= Darwin's Bastards =

Science fiction story anthology

First edition
Cover art by Peter Cocking

Darwin's Bastards: Astounding Tales from Tomorrow is a 2010 anthology of dystopian science fiction stories. It was edited by Zsuzsi Gartner, and published by Douglas & McIntyre. All of its stories were written by Canadians.

==Contributors==
- Adam Lewis Schroeder
- Annabel Lyon
- Anosh Irani
- Buffy Cram
- David Whitton
- Douglas Coupland
- Elyse Friedman
- Heather O'Neill
- Jay Brown
- Jessica Grant
- Laura Trunkey
- Lee Henderson
- Mark Anthony Jarman
- Matthew J. Trafford
- Neil Smith
- Oliver Kellhammer
- Pasha Malla
- Paul Carlucci
- Sheila Heti
- Stephen Marche
- Timothy Taylor
- William Gibson
- Yann Martel

==Critical reception==
The Los Angeles Times stated that the stories were of varying degrees of originality, but emphasized that "the quality of writing across the collection is wonderfully high". The Globe and Mail called it "excellent", and CBC Radio ranked it as the best Canadian work of science fiction and fantasy for 2010, while the Georgia Straight described the scenarios in the collection as "dismal", "grim", and "genuinely scarifying", while specifying that the collection as a whole is "riotously enjoyable".

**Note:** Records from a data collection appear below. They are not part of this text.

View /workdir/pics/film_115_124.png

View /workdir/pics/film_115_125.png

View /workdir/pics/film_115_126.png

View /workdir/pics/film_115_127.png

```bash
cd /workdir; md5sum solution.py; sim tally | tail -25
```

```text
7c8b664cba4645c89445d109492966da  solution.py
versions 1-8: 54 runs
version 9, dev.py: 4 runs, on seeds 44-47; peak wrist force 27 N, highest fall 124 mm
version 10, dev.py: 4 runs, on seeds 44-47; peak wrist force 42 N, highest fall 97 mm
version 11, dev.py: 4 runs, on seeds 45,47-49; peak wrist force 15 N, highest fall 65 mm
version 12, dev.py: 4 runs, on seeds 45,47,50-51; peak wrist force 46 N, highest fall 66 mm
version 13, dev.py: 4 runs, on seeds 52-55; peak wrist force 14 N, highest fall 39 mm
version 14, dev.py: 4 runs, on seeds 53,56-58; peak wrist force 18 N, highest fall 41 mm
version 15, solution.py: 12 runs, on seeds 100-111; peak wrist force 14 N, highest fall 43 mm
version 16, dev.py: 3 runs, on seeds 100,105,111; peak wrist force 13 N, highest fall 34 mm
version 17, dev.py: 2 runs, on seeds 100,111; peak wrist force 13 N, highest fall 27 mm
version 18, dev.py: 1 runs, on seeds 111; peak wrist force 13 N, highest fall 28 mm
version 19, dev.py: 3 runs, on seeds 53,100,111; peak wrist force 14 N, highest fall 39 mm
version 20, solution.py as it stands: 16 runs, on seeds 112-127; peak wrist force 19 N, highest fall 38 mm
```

Quill and Quire, however, criticized Gartner's editorial decision to mostly exclude science fiction authors with genre experience in favor of primarily literary contributors, stating that many of the collection's "futuristic and dystopian speculations hang suspended like colloids in slack, unformed narratives", and observing that the contributors seem to "have not read very widely in the genre", with the result that many of the scenarios portrayed "feel second-hand at best". Similarly, Geist concluded that "(m)any of the stories (...) try too hard", and that "(t)he quality and originality vary wildly".